Special-distance test: with the short, and the 50-ohm load both in
place, sweep the analyzer frequency around the ranges at which the
analyzer-to-short distance is around 1/4 and 1/2 wavelength. See if
we can "see past" the short under these conditions.

Measurements: with the short circuit in place, and a 50-ohm load at
the end of the 12' line, an impedance peak (Z1500 ohms) is noted when
sweeping between 32.14 MHz and 32.94 MHz. An impedance minimum
(Real(load) of 2-3 ohms, Imag(load) of 0 ohms) is noted between 65.7
MHz and 65.85 MHz. The indicated SWR remains high (22 or above) at
all frequencies between the impedance maximum and impedance minimum...
there's no point at which the load resembles anything like "50 ohms
resistive, little reactive component".

Removing the 50-ohm load, and thus open-circuiting the antenna
feedline, has no significant effect on the impedance as seen at the
quarter-wavelength maximum, at the half-wavelength minimum, or at
points in between.

Impression: we cannot "see past" the short circuit, no matter whether
it's a quarter-wavelength from the transmitter, a half-wavelength, or
some distance in between these two. The analyzer "sees" only what
would be expected for a short circuit, transformed by 6' of coax.

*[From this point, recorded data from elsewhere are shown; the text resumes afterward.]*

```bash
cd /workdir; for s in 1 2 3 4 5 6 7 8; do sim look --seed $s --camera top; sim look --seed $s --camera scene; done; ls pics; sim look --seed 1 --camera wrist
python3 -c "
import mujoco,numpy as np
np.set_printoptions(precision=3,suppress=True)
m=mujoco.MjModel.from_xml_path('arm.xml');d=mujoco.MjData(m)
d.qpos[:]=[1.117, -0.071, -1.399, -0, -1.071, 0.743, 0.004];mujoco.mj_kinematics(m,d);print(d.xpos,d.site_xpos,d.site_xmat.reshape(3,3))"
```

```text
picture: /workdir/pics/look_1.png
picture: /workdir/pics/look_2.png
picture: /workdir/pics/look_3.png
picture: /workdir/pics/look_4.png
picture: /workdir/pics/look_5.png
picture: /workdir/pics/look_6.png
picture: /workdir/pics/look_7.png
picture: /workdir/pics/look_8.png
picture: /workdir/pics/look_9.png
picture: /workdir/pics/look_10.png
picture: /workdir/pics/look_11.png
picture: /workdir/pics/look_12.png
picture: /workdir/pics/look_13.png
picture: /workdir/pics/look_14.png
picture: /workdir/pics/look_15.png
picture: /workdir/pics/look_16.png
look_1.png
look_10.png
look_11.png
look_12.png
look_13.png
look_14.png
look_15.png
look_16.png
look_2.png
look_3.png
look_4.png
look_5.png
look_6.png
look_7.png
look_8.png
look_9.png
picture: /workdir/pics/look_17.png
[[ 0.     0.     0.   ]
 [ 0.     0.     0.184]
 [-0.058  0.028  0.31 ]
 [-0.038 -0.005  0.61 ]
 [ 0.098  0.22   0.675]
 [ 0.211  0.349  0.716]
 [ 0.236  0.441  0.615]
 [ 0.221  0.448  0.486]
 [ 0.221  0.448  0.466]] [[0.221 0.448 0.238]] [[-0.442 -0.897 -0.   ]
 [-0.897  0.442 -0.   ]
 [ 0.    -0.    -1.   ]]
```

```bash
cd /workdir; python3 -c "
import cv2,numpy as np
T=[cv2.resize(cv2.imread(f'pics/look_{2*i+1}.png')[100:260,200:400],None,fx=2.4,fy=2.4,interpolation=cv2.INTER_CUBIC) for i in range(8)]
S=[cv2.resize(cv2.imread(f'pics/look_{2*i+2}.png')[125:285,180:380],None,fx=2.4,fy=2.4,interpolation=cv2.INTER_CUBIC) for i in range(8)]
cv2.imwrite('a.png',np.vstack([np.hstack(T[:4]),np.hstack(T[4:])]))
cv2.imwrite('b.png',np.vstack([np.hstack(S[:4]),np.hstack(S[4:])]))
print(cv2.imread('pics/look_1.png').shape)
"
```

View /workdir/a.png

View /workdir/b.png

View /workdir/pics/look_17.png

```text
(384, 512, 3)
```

Short-circuit quality test: measure impedance of the shorted BNC plug.

At 16 MHz and below, the MFJ-269 shows it as 0+0j. Above 16 MHz, some
reactance shows up... 2 ohms at 28 MHz, 3 ohms at 42 MHz, 4 ohms and
55 MHz, 8 ohms at 112 MHz, 10 ohms at 144 MHz, 12 ohms at 169 MHz.
The inductance of the shorted plug itself, and/or the length of the
N-to-BNC adapter on the analyzer, is having some effect. SWR remains
unreadably high: 31 up through VHF and 5 on 440. It's not the
highest-quality "short circuit" in the world, for certain, but at HF
and VHF it's close enough for our purposes here.

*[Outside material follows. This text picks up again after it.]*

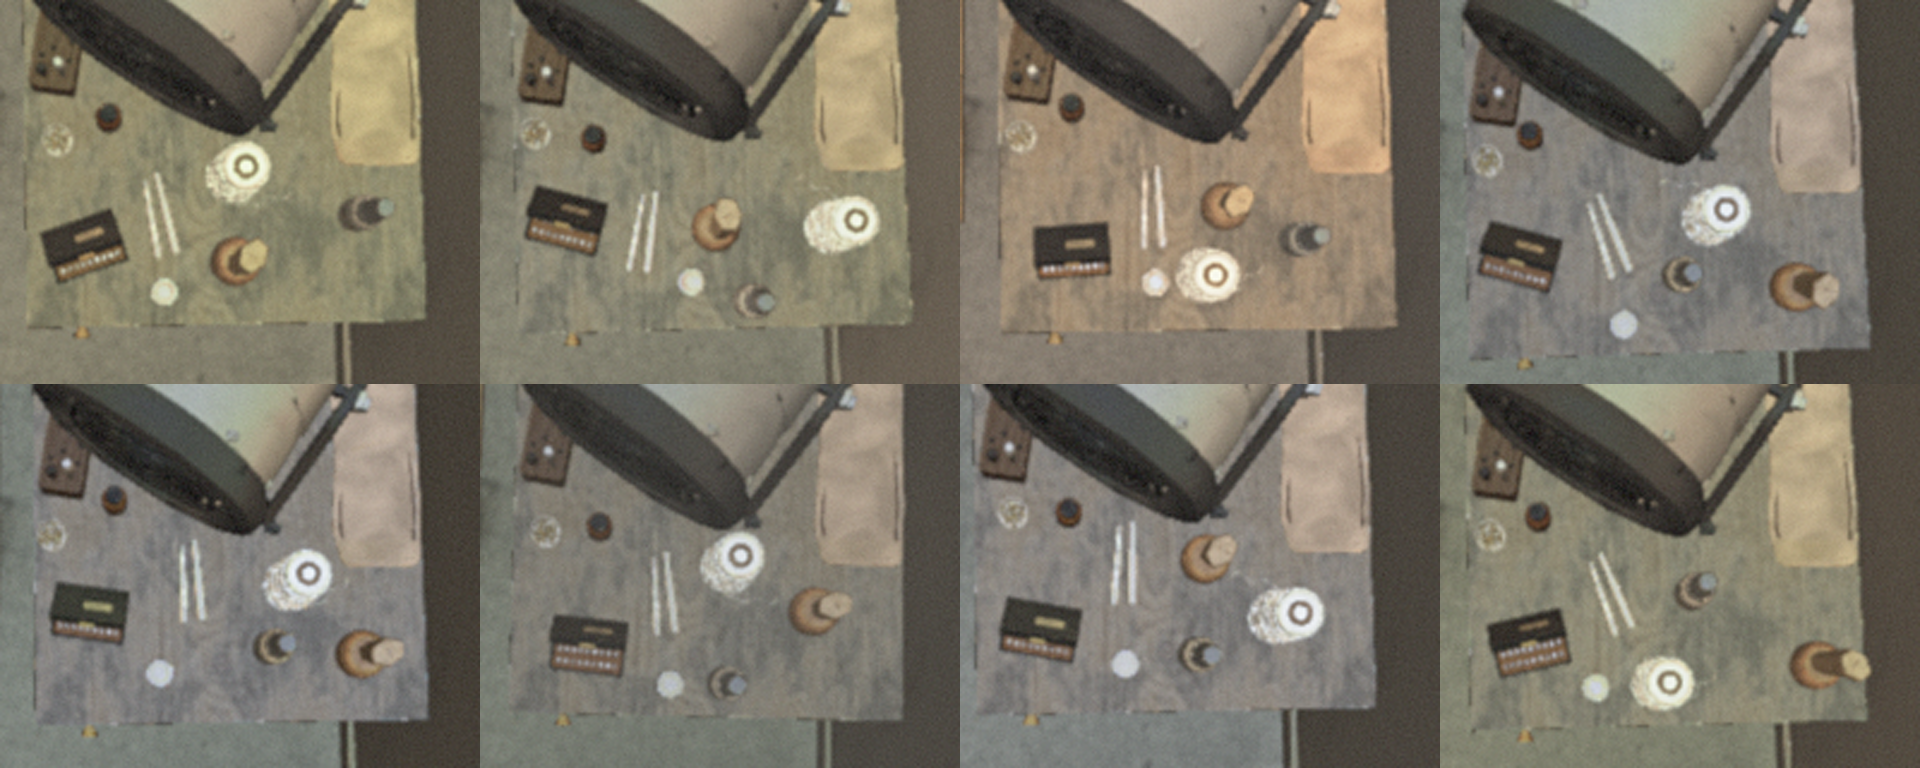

So... what do I conclude from this?

I conclude that at HF and VHF frequencies, if you accidentally short
your transmitter-to-antenna coaxial feedline (with a pin, nail, or a
loose strand of coax braid which "gets loose" inside a connector),
you're going to present your transmitter with an unrealistic load
(high, low, or nastily reactive) and that the power flow up the
feedline is going to stop at the short circuit.

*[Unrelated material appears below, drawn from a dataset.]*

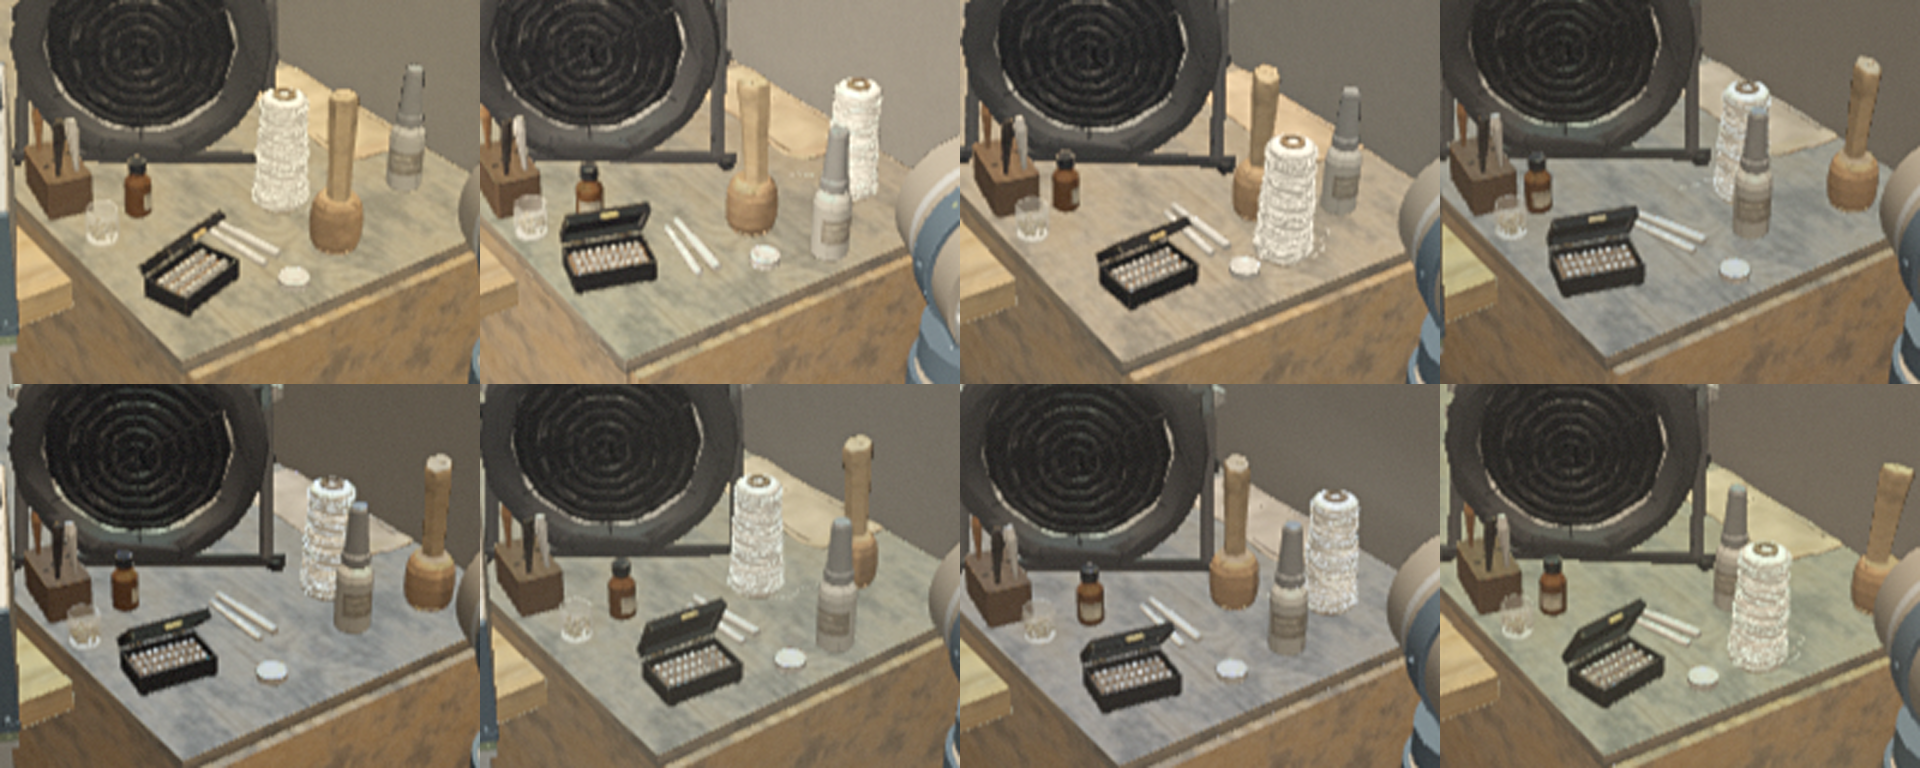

Since no "short circuit" in the real world is going to have 0+0j
impedance, this isn't *absolutely* true, but you can probably consider
it to be *practically* true and correct at these frequencies, with
this sort of shorting.

I further conclude that with respect to the above, there's no 'magic'
about shorts which happen to occur at a quarter-wavelength distance
from the transmitter. In this situation, the transmitter will 'see'
something which behaves like a quarter-wavelength shorted stub... the
load further up the transmission line at the antenna remains
'invisible' to the transmitter.

At high-UHF and SHF/microwave frequencies, where a direct "short" is
likely to be a significant fraction of a wavelength, then the
additional reactance of the "short" will certainly affect how the
undesired connection affects what the transmitter "sees". It may
hurt, or help (helping to "tune out" reactance from the antenna
itself), or may be completely invisible. Allison is entirely correct
on this point, under these particular conditions.

--
Dave Platt AE6EO
Hosting the Jade Warrior home page: http://www.radagast.org/jade-warrior
I do _not_ wish to receive unsolicited commercial email, and I will
boycott any company which has the gall to send me such ads!

Even at 50 KW?
73, Steve, K,9.D;C'I

P.S. I suspect it is air line, no?
_____________

Yes. In the case of WJR, it was a length of 1-5/8" OD air-insulated rigid
line (20 foot standard lengths plus a custom length).